On a cold February morning, John Keogh breaks through the icy surface of a loch not far outside Edinburgh wearing nothing but a blue and green hat, matching trunks, gloves and socks. He submerges himself in the water until it hits his chest as he has done every day since the first of February and will do until the end of the month.
Keogh spoke to Keep Edinburgh Thriving to tell us why he decided to swim in the sea, reservoirs, lagoons and rivers every day in the coldest month of the year.
After retiring from his role as an engineering manager in September last year, Keogh was looking for a new challenge and was inspired by some local wild swimmers.
“I was out with a friend in Portobello and there were people swimming in the sea and I thought, I’m going to do that.

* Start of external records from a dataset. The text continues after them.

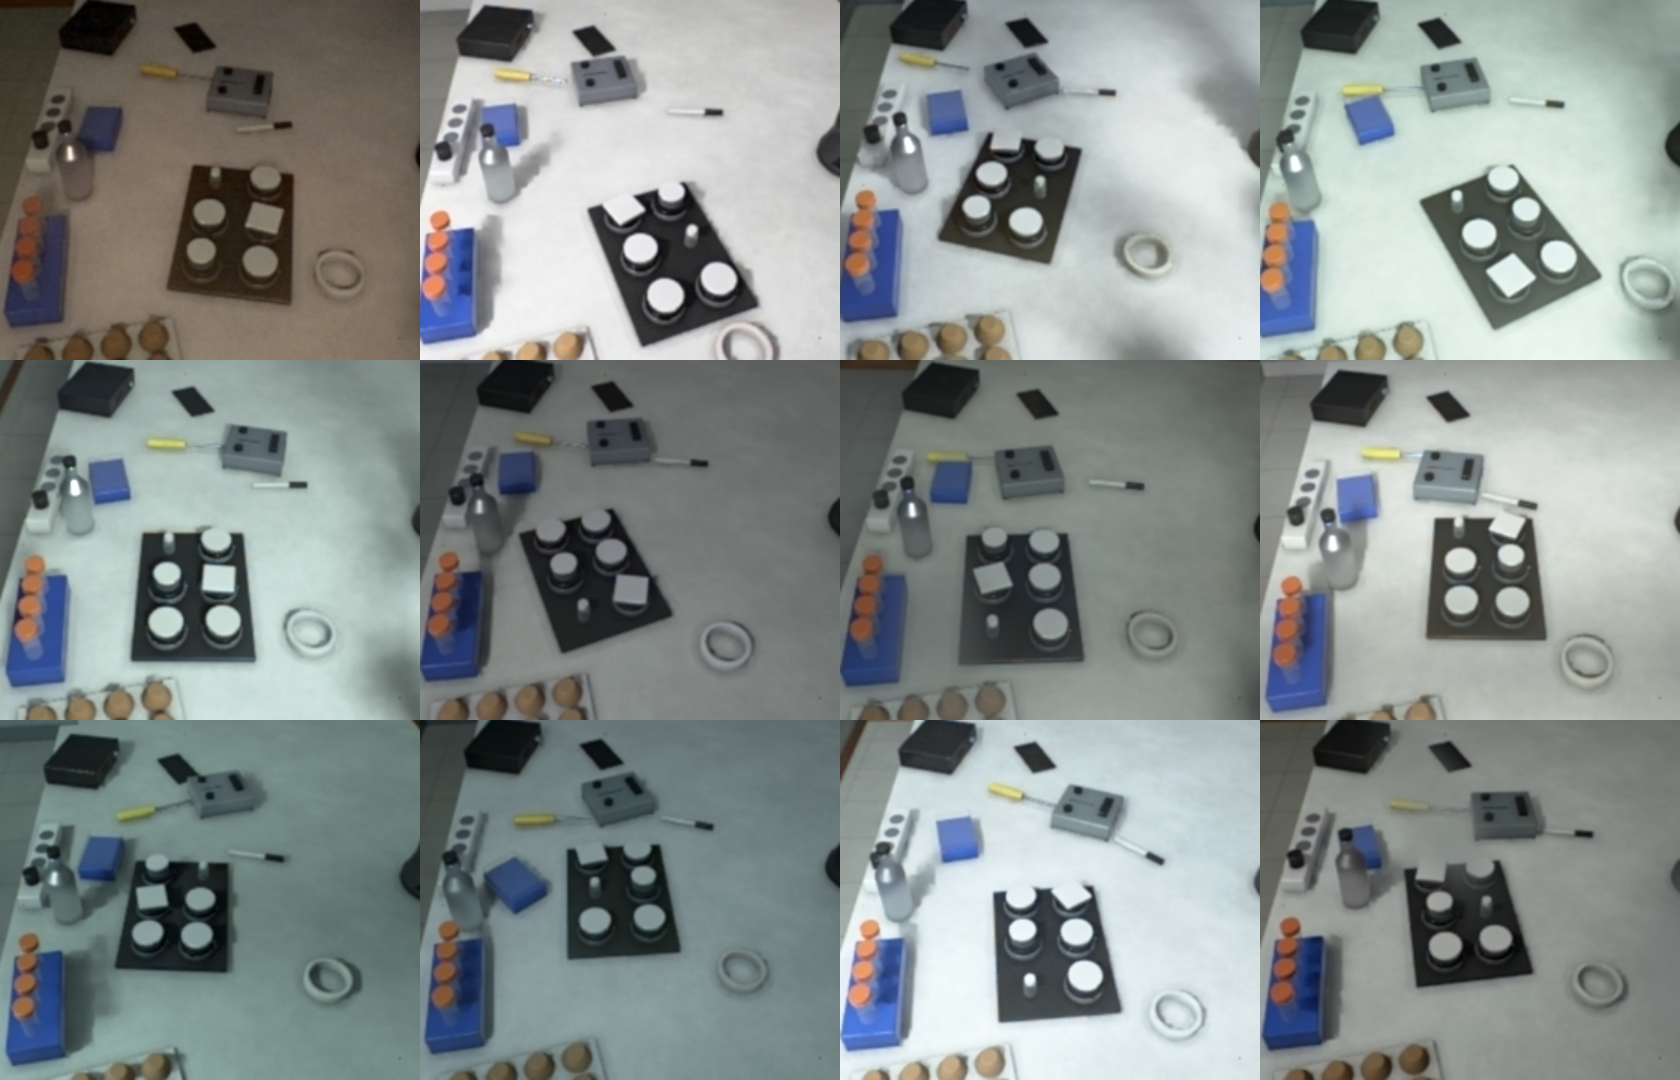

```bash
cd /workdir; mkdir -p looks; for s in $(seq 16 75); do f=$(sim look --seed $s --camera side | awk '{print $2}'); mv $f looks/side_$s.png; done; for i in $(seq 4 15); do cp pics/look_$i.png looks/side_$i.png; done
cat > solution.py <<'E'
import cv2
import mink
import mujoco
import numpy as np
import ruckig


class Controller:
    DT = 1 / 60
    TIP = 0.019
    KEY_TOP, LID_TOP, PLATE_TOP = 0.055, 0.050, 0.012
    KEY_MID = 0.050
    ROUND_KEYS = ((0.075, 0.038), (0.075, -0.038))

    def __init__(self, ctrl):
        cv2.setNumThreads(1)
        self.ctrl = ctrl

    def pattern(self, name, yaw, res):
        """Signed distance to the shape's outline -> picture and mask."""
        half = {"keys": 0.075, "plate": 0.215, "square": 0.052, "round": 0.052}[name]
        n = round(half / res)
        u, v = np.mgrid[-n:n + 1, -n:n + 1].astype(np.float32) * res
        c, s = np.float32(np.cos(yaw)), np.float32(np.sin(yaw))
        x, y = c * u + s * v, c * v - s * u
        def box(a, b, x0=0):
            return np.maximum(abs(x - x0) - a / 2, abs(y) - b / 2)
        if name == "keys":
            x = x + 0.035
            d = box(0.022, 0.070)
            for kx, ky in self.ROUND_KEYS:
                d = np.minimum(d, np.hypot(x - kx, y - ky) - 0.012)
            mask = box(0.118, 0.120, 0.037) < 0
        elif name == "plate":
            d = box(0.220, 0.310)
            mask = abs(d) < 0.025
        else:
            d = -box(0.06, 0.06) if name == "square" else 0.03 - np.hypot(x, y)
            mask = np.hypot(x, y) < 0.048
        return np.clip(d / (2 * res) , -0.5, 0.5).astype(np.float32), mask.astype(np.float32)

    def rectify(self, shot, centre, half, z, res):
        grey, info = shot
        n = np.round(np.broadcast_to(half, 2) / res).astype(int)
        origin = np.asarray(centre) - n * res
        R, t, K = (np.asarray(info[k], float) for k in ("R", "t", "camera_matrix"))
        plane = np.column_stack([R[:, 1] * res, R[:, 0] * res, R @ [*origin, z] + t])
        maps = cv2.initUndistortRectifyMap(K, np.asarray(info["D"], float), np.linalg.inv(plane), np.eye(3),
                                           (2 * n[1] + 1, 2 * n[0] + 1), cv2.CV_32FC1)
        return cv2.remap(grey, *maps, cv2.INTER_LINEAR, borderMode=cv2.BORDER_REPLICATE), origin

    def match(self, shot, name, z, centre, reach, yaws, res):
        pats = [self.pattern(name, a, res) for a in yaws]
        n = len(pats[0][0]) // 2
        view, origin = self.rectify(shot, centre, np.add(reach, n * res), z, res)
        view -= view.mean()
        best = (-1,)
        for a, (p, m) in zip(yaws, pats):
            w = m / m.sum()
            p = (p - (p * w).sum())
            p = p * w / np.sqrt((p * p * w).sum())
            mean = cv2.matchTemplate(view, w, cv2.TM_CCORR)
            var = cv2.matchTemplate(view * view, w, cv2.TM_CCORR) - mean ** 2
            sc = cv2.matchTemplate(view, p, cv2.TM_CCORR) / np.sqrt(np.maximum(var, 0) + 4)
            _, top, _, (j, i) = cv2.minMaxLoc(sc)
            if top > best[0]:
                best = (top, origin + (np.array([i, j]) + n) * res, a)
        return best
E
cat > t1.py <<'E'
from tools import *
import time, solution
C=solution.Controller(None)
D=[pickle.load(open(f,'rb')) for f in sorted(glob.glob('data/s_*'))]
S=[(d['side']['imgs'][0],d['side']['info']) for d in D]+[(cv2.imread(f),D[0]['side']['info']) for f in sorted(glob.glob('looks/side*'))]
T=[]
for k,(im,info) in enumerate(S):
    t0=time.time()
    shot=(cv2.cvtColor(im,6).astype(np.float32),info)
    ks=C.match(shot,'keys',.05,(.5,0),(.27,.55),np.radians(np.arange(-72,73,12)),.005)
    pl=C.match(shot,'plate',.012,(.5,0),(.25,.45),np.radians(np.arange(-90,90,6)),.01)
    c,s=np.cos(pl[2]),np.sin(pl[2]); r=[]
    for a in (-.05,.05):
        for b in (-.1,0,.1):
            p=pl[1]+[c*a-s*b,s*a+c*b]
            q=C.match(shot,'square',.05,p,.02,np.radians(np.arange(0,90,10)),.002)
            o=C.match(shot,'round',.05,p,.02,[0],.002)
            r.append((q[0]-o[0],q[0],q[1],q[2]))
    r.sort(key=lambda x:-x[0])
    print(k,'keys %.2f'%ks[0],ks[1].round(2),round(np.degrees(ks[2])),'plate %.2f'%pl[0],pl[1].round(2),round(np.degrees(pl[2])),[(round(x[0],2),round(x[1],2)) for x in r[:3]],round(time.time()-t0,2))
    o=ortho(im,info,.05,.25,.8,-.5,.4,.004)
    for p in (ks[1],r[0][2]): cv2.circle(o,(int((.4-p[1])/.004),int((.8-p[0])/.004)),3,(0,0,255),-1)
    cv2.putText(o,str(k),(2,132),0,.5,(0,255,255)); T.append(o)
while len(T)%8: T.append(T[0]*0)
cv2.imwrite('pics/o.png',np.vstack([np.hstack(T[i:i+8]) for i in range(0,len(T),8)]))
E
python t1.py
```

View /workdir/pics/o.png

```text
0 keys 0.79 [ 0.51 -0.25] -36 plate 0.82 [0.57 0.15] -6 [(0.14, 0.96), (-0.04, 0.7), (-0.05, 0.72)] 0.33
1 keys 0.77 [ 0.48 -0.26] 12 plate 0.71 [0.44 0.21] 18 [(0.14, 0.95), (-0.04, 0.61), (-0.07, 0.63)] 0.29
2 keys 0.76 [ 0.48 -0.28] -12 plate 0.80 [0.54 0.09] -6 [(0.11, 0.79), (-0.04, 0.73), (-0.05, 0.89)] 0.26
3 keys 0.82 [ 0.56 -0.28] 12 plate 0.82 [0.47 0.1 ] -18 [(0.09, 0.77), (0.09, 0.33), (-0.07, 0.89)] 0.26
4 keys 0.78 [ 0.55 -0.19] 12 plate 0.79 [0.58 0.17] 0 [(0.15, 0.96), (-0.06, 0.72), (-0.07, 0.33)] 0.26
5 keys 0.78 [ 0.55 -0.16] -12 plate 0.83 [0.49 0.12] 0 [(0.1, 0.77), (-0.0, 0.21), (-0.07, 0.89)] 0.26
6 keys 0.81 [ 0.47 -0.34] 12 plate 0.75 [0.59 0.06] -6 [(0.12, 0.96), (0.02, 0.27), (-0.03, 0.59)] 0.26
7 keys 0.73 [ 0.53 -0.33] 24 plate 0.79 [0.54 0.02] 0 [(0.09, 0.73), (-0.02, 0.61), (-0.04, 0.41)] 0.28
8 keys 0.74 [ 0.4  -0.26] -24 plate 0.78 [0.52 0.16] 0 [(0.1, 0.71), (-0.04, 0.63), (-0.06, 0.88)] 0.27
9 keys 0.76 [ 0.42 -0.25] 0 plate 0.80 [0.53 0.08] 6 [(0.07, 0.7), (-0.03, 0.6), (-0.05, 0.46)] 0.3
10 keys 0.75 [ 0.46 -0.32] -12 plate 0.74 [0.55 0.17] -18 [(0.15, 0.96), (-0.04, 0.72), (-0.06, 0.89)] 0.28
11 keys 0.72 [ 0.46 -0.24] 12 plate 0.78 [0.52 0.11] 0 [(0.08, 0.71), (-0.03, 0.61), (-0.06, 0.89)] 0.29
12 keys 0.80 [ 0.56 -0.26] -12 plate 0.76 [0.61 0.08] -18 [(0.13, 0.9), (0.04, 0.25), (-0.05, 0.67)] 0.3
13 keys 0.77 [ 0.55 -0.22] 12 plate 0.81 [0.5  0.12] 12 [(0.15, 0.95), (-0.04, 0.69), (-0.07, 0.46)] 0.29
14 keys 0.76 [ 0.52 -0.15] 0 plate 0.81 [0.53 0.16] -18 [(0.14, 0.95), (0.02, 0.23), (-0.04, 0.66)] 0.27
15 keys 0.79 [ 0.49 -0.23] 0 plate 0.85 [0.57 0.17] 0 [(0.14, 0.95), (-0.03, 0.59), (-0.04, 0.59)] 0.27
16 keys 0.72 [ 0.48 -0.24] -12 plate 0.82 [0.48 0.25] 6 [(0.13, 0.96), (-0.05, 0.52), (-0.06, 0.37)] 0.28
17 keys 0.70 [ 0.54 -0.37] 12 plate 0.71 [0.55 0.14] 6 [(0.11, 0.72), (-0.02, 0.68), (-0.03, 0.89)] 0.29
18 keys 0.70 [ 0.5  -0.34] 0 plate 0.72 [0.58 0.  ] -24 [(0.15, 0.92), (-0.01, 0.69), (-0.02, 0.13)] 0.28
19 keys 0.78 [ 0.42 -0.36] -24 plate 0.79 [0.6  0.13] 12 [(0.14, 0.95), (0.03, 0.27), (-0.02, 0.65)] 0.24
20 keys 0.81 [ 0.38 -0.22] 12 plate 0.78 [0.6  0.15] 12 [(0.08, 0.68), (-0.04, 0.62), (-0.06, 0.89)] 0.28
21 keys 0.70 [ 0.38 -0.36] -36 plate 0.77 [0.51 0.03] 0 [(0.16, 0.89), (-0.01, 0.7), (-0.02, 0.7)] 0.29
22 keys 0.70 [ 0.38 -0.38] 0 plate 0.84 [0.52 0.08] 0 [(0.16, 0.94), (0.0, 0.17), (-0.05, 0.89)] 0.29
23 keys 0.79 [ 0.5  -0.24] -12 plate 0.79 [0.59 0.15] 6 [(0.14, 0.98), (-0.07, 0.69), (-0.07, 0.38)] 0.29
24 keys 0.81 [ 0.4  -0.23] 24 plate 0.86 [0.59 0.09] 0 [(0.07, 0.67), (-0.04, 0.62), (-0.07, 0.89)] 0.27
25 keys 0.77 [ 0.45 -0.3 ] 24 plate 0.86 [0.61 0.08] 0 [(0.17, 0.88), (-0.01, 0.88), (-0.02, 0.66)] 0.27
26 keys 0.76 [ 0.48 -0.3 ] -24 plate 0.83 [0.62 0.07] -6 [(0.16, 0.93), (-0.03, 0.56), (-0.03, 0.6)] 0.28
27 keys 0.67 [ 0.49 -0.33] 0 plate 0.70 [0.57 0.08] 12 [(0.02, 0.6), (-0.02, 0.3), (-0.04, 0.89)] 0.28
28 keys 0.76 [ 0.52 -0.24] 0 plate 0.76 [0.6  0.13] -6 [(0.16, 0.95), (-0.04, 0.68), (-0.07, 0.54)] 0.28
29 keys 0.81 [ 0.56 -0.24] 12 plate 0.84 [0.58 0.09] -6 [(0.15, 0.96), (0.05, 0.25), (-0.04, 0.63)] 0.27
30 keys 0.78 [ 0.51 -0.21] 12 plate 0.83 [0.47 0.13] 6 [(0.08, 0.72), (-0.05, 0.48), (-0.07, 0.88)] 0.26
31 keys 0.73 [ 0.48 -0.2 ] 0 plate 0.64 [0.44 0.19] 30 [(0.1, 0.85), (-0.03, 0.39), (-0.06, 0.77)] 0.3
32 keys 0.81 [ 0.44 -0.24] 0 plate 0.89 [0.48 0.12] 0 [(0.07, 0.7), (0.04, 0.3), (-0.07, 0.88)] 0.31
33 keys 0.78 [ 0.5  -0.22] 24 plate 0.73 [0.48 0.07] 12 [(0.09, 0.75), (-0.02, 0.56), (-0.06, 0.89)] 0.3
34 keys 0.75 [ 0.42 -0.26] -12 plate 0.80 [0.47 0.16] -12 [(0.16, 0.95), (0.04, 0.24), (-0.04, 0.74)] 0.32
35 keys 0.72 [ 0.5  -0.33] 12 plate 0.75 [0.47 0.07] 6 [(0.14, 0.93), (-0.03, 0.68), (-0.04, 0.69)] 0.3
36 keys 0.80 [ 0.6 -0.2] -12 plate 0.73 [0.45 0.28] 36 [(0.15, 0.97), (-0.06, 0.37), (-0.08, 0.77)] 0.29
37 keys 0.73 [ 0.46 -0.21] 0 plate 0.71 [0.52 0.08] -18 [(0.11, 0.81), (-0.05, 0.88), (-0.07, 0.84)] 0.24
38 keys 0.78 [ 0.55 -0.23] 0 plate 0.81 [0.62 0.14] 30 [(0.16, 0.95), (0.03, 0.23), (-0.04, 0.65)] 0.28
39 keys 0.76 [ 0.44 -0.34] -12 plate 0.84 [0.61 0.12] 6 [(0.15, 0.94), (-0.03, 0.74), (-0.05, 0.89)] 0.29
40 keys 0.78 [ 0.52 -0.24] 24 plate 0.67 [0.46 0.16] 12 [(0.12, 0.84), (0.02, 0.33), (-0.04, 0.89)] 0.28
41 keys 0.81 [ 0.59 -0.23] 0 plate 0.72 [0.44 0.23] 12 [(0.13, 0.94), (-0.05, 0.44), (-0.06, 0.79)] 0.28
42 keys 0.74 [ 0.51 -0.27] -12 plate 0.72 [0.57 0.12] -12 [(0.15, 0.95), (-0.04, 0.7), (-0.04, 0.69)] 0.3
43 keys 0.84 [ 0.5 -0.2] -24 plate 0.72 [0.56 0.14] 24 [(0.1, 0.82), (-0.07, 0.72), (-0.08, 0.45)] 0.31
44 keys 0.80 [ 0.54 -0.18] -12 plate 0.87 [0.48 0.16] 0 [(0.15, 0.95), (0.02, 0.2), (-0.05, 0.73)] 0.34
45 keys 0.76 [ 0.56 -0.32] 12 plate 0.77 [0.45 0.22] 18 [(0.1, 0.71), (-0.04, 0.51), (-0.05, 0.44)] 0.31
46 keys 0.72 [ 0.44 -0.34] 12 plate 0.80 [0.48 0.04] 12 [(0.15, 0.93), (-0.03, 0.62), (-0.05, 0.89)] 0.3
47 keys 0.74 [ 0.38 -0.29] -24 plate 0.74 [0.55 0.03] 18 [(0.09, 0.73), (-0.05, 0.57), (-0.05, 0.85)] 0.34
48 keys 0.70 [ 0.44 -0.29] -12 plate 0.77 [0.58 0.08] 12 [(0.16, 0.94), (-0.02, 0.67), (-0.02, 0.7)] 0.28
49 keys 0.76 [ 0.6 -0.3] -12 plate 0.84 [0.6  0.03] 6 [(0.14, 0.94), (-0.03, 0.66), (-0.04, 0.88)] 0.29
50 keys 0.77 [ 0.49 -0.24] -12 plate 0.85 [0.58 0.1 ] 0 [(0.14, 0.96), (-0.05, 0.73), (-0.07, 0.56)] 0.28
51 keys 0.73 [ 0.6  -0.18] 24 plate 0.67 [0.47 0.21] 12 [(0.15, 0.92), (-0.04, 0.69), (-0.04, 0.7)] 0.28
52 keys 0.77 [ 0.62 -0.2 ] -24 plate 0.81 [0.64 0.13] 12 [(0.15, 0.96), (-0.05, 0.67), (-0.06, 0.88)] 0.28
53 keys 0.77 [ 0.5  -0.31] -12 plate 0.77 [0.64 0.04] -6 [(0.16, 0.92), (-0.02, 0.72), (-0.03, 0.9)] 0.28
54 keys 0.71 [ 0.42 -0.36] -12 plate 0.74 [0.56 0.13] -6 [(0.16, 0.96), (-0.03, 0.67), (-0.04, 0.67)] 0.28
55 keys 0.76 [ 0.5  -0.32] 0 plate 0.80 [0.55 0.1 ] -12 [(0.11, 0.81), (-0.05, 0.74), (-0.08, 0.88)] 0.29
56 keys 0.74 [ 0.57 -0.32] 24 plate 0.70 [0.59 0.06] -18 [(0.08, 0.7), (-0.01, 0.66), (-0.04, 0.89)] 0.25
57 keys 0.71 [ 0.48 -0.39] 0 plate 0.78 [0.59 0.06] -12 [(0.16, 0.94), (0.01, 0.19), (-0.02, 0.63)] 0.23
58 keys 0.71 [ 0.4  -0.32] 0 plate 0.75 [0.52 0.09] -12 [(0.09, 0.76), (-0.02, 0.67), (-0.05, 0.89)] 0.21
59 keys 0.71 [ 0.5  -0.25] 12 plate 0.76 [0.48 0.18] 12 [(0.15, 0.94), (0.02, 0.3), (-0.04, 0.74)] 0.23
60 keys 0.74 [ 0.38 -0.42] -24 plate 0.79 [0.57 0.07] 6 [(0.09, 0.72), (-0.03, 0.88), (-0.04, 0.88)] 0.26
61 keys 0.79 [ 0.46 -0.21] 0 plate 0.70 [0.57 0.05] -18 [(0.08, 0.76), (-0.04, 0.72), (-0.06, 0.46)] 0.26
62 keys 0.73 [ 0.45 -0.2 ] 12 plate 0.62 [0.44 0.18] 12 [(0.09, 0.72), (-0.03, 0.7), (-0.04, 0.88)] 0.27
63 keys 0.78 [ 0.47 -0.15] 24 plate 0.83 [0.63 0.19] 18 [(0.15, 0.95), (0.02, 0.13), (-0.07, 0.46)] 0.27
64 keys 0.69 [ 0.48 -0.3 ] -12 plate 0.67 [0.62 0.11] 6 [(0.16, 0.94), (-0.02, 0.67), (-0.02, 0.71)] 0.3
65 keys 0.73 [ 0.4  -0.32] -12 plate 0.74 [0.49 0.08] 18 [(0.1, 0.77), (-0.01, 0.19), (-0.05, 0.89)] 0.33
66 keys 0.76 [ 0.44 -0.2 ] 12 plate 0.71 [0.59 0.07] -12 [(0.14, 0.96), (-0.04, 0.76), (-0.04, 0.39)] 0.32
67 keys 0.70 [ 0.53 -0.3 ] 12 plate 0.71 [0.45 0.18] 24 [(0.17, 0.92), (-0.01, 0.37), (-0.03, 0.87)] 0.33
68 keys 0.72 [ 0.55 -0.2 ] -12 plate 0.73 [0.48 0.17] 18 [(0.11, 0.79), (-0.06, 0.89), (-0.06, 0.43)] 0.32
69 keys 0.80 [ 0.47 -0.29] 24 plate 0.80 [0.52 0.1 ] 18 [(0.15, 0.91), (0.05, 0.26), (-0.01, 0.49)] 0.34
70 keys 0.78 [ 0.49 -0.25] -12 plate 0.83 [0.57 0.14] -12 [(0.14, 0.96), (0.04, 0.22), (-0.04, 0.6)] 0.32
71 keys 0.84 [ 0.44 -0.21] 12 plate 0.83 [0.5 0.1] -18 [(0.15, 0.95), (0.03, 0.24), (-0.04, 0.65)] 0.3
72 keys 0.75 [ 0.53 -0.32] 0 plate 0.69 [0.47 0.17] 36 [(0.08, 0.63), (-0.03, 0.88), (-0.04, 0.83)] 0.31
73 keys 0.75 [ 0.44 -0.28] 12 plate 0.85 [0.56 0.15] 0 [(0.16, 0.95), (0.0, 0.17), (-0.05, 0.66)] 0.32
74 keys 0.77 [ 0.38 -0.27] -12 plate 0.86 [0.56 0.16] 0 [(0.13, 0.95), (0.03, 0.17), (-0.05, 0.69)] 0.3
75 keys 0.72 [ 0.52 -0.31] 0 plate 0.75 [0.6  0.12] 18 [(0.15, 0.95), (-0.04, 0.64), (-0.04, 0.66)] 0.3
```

So I set myself a target to be in the sea by the end of November.”
Acclimatising to Scottish water is no easy feat. Keogh built up his tolerance through cold showers until he felt comfortable enough to take a dip in the sea. He hit his November target and by December he was swimming in cold water at least three times a week.
Flash forward to February 2021 and Keogh is wild swimming every day come rain or shine and even snow, but no longer just for fun. He is raising money for the charity, Sarcoma UK, in memory of his son-in-law Shaun, who passed away from sarcoma cancer four years ago.
“I was actually enjoying the cold swimming and then I thought, do you know something? I’m going to go in every day. What's the shortest month? February. I thought, I’m gonna call it a ‘Dip a day in FebHooray’ because I wanted to put a wee bit of fun in it as well. Little did I know February is the coldest month of the year for water.”
Keogh had been wanting to find his own way to honour Shaun's memory and raise money for Sarcoma UK research. Once he discovered wild swimming it became clear to him this was how he wanted to do that. He then got in touch with Sarcoma UK and they helped him set up a ‘Just Giving’ page.
“It took me four years to essentially buck up the courage to actually do something. A lot of other folks were doing some things and I was part of that but I wanted to do something.”
Shaun was 34 when he was unexpectedly diagnosed with sarcoma cancer, changing his and his family's lives.
“He had been complaining of a sore back so he went to the doctor’s a couple of times and eventually got the blood tests done.”
Shaun got his blood tested on a Thursday. On Friday he was admitted to hospital due to abnormalities in his blood and by the Sunday he was told he had stage four cancer.
“You know how you talk about somebody's life changing overnight? That was kind of it. I’m sure they call it silent cancer. Shaun had a lump the size of a tennis ball in his thigh and he never even felt it.”
After being diagnosed with terminal cancer in April 2016, Shaun passed away on December 31 that year.
Sarcoma is a cancer that affects the bones or soft tissue and is one of the lesser-known cancers. The key symptoms to look out for are bone pain or a lump developing anywhere in the body. It is often only identified at later stages, like in Shaun's case.
Sarcoma UK is a national charity that funds vital research, offers support for anyone affected by sarcoma cancer and campaigns for better treatments.
Dr Sorrel Bickley, director of research, policy and support at Sarcoma UK, spoke with Keep Edinburgh Thriving to explain the main issues facing those with Sarcoma and why Keogh’s actions are so important.
“Not enough people know about sarcoma, but poor awareness isn't the only hurdle patients face. Delays to diagnosis mean that often people have an agonising wait and have to go back to see a healthcare professional multiple times before they are told that they have sarcoma.
“Shockingly, more than a third of people in Scotland were told at their first appointment with a healthcare professional that their symptoms were not serious or were started on a treatment for another condition.
“Treatments also lag far behind those available for other more common types of cancer. Sarcoma UK is working hard to invest in the research needed to develop better and kinder treatments,” Dr Bickley explains.
“We are in awe of John’s cold water challenge and we’d like to thank him and everyone who has supported him for their fantastic support of the charity. The funds raised will help us to get closer to the day that everyone affected by sarcoma cancer has the treatment, care and support they need.”
In the first two weeks of February, Keogh had already hit his target of raising £5,000. Despite plummeting temperatures and icy water, he still kept going to raise as much money and awareness as possible.
“You know when you just do something and you think this feels right?. I feel this is the right thing to be doing. I feel this is hopefully the start of something that I can do where I can give something back.”
Next year John Keogh aims to raise £20,000 and bring more wild swimmers on board to take part in a ‘Dip a Day for FebHooray’.
“If I can get 40 people that can make £500, it could raise my £20,000. That would be something.”